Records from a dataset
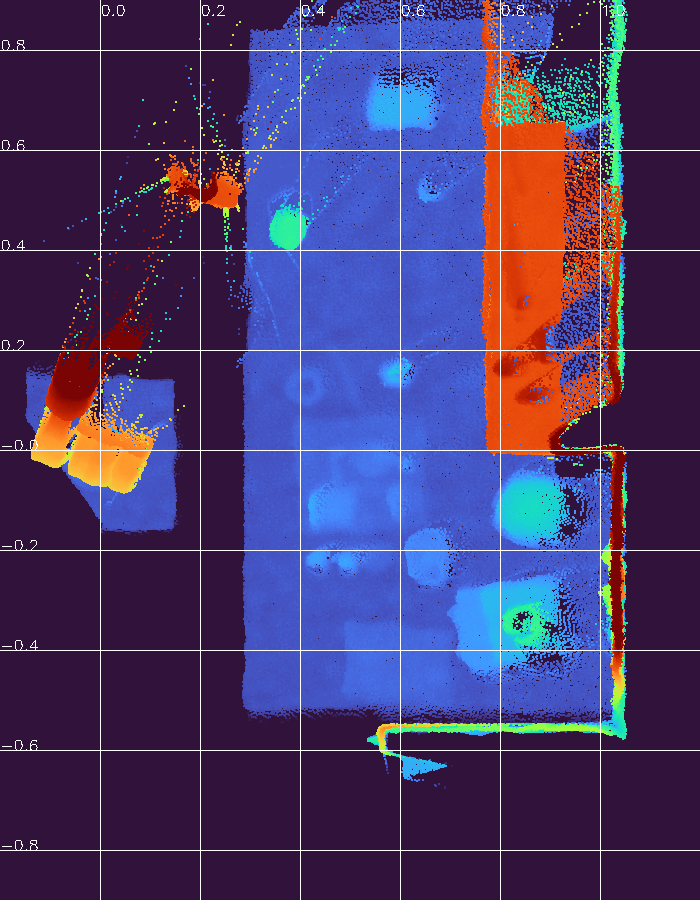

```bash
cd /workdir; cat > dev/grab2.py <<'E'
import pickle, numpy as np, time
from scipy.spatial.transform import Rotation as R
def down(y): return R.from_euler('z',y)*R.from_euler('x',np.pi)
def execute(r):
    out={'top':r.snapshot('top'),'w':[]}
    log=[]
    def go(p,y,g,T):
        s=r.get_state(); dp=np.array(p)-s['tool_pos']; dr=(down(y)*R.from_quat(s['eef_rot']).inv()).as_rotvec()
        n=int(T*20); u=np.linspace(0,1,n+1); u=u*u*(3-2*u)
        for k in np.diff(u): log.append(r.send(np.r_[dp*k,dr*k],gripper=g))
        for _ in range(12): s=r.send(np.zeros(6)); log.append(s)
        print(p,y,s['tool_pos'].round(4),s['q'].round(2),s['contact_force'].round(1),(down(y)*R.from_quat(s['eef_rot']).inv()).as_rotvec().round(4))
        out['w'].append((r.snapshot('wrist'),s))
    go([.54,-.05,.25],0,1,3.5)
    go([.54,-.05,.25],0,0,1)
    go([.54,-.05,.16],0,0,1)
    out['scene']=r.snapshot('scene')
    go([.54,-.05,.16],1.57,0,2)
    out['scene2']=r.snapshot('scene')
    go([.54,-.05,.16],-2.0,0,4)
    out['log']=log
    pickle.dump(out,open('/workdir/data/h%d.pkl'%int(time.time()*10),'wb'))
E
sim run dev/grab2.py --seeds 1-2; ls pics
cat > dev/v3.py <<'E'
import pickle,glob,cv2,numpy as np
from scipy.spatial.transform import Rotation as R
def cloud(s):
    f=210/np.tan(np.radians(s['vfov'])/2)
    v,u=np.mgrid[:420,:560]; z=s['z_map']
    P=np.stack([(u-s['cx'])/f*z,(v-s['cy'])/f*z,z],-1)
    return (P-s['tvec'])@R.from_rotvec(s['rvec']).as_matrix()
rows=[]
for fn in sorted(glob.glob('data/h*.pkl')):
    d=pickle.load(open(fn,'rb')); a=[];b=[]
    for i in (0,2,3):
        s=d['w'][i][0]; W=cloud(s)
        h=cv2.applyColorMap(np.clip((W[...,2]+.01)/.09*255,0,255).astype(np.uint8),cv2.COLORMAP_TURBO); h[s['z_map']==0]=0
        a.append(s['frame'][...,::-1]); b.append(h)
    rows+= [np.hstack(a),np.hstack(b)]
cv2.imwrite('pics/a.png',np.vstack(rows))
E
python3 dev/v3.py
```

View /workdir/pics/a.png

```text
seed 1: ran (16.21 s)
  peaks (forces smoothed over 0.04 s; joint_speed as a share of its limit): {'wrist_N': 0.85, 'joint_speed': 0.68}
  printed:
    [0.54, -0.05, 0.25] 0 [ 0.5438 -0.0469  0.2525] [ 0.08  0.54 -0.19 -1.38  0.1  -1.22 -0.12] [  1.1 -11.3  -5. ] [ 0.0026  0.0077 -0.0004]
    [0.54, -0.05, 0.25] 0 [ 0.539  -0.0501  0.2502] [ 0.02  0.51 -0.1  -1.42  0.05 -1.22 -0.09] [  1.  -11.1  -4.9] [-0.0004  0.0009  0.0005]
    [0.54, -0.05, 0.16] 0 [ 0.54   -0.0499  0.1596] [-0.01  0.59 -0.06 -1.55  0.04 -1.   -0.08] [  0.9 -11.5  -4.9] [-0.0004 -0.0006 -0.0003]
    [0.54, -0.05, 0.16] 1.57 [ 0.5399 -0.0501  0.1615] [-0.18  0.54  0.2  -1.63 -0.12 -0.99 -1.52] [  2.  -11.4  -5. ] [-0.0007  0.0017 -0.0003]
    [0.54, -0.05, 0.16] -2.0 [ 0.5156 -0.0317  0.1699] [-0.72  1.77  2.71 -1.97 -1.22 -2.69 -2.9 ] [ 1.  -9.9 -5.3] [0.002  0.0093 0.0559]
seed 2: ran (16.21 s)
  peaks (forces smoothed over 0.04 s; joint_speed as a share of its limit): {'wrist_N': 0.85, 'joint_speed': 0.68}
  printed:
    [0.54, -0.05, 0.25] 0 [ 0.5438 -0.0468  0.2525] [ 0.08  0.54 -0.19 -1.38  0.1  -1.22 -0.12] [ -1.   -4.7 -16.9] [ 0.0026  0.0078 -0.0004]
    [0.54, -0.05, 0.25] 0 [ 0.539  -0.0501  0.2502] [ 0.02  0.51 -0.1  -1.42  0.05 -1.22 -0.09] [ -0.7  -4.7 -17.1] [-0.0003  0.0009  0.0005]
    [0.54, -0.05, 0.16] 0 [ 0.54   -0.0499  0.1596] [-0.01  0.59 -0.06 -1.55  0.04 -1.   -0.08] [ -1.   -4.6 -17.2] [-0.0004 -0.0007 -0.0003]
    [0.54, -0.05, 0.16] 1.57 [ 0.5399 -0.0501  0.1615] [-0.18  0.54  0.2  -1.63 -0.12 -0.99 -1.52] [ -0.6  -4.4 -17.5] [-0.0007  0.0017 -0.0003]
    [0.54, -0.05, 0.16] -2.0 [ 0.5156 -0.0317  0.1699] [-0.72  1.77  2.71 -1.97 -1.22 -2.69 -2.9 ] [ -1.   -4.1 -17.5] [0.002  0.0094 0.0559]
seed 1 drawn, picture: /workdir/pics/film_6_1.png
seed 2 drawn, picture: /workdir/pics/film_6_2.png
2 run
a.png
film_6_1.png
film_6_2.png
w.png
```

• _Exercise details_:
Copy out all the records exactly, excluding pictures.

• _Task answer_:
```bash
cd /workdir; cat > dev/grab2.py <<'E'
import pickle, numpy as np, time
from scipy.spatial.transform import Rotation as R
def down(y): return R.from_euler('z',y)*R.from_euler('x',np.pi)
def execute(r):
    out={'top':r.snapshot('top'),'w':[]}
    log=[]
    def go(p,y,g,T):
        s=r.get_state(); dp=np.array(p)-s['tool_pos']; dr=(down(y)*R.from_quat(s['eef_rot']).inv()).as_rotvec()
        n=int(T*20); u=np.linspace(0,1,n+1); u=u*u*(3-2*u)
        for k in np.diff(u): log.append(r.send(np.r_[dp*k,dr*k],gripper=g))
        for _ in range(12): s=r.send(np.zeros(6)); log.append(s)
        print(p,y,s['tool_pos'].round(4),s['q'].round(2),s['contact_force'].round(1),(down(y)*R.from_quat(s['eef_rot']).inv()).as_rotvec().round(4))
        out['w'].append((r.snapshot('wrist'),s))
    go([.54,-.05,.25],0,1,3.5)
    go([.54,-.05,.25],0,0,1)
    go([.54,-.05,.16],0,0,1)
    out['scene']=r.snapshot('scene')
    go([.54,-.05,.16],1.57,0,2)
    out['scene2']=r.snapshot('scene')
    go([.54,-.05,.16],-2.0,0,4)
    out['log']=log
    pickle.dump(out,open('/workdir/data/h%d.pkl'%int(time.time()*10),'wb'))
E
sim run dev/grab2.py --seeds 1-2; ls pics
cat > dev/v3.py <<'E'
import pickle,glob,cv2,numpy as np
from scipy.spatial.transform import Rotation as R
def cloud(s):
    f=210/np.tan(np.radians(s['vfov'])/2)
    v,u=np.mgrid[:420,:560]; z=s['z_map']
    P=np.stack([(u-s['cx'])/f*z,(v-s['cy'])/f*z,z],-1)
    return (P-s['tvec'])@R.from_rotvec(s['rvec']).as_matrix()
rows=[]
for fn in sorted(glob.glob('data/h*.pkl')):
    d=pickle.load(open(fn,'rb')); a=[];b=[]
    for i in (0,2,3):
        s=d['w'][i][0]; W=cloud(s)
        h=cv2.applyColorMap(np.clip((W[...,2]+.01)/.09*255,0,255).astype(np.uint8),cv2.COLORMAP_TURBO); h[s['z_map']==0]=0
        a.append(s['frame'][...,::-1]); b.append(h)
    rows+= [np.hstack(a),np.hstack(b)]
cv2.imwrite('pics/a.png',np.vstack(rows))
E
python3 dev/v3.py
```

View /workdir/pics/a.png

```text
seed 1: ran (16.21 s)
  peaks (forces smoothed over 0.04 s; joint_speed as a share of its limit): {'wrist_N': 0.85, 'joint_speed': 0.68}
  printed:
    [0.54, -0.05, 0.25] 0 [ 0.5438 -0.0469  0.2525] [ 0.08  0.54 -0.19 -1.38  0.1  -1.22 -0.12] [  1.1 -11.3  -5. ] [ 0.0026  0.0077 -0.0004]
    [0.54, -0.05, 0.25] 0 [ 0.539  -0.0501  0.2502] [ 0.02  0.51 -0.1  -1.42  0.05 -1.22 -0.09] [  1.  -11.1  -4.9] [-0.0004  0.0009  0.0005]
    [0.54, -0.05, 0.16] 0 [ 0.54   -0.0499  0.1596] [-0.01  0.59 -0.06 -1.55  0.04 -1.   -0.08] [  0.9 -11.5  -4.9] [-0.0004 -0.0006 -0.0003]
    [0.54, -0.05, 0.16] 1.57 [ 0.5399 -0.0501  0.1615] [-0.18  0.54  0.2  -1.63 -0.12 -0.99 -1.52] [  2.  -11.4  -5. ] [-0.0007  0.0017 -0.0003]
    [0.54, -0.05, 0.16] -2.0 [ 0.5156 -0.0317  0.1699] [-0.72  1.77  2.71 -1.97 -1.22 -2.69 -2.9 ] [ 1.  -9.9 -5.3] [0.002  0.0093 0.0559]
seed 2: ran (16.21 s)
  peaks (forces smoothed over 0.04 s; joint_speed as a share of its limit): {'wrist_N': 0.85, 'joint_speed': 0.68}
  printed:
    [0.54, -0.05, 0.25] 0 [ 0.5438 -0.0468  0.2525] [ 0.08  0.54 -0.19 -1.38  0.1  -1.22 -0.12] [ -1.   -4.7 -16.9] [ 0.0026  0.0078 -0.0004]
    [0.54, -0.05, 0.25] 0 [ 0.539  -0.0501  0.2502] [ 0.02  0.51 -0.1  -1.42  0.05 -1.22 -0.09] [ -0.7  -4.7 -17.1] [-0.0003  0.0009  0.0005]
    [0.54, -0.05, 0.16] 0 [ 0.54   -0.0499  0.1596] [-0.01  0.59 -0.06 -1.55  0.04 -1.   -0.08] [ -1.   -4.6 -17.2] [-0.0004 -0.0007 -0.0003]
    [0.54, -0.05, 0.16] 1.57 [ 0.5399 -0.0501  0.1615] [-0.18  0.54  0.2  -1.63 -0.12 -0.99 -1.52] [ -0.6  -4.4 -17.5] [-0.0007  0.0017 -0.0003]
    [0.54, -0.05, 0.16] -2.0 [ 0.5156 -0.0317  0.1699] [-0.72  1.77  2.71 -1.97 -1.22 -2.69 -2.9 ] [ -1.   -4.1 -17.5] [0.002  0.0094 0.0559]
seed 1 drawn, picture: /workdir/pics/film_6_1.png
seed 2 drawn, picture: /workdir/pics/film_6_2.png
2 run
a.png
film_6_1.png
film_6_2.png
w.png
```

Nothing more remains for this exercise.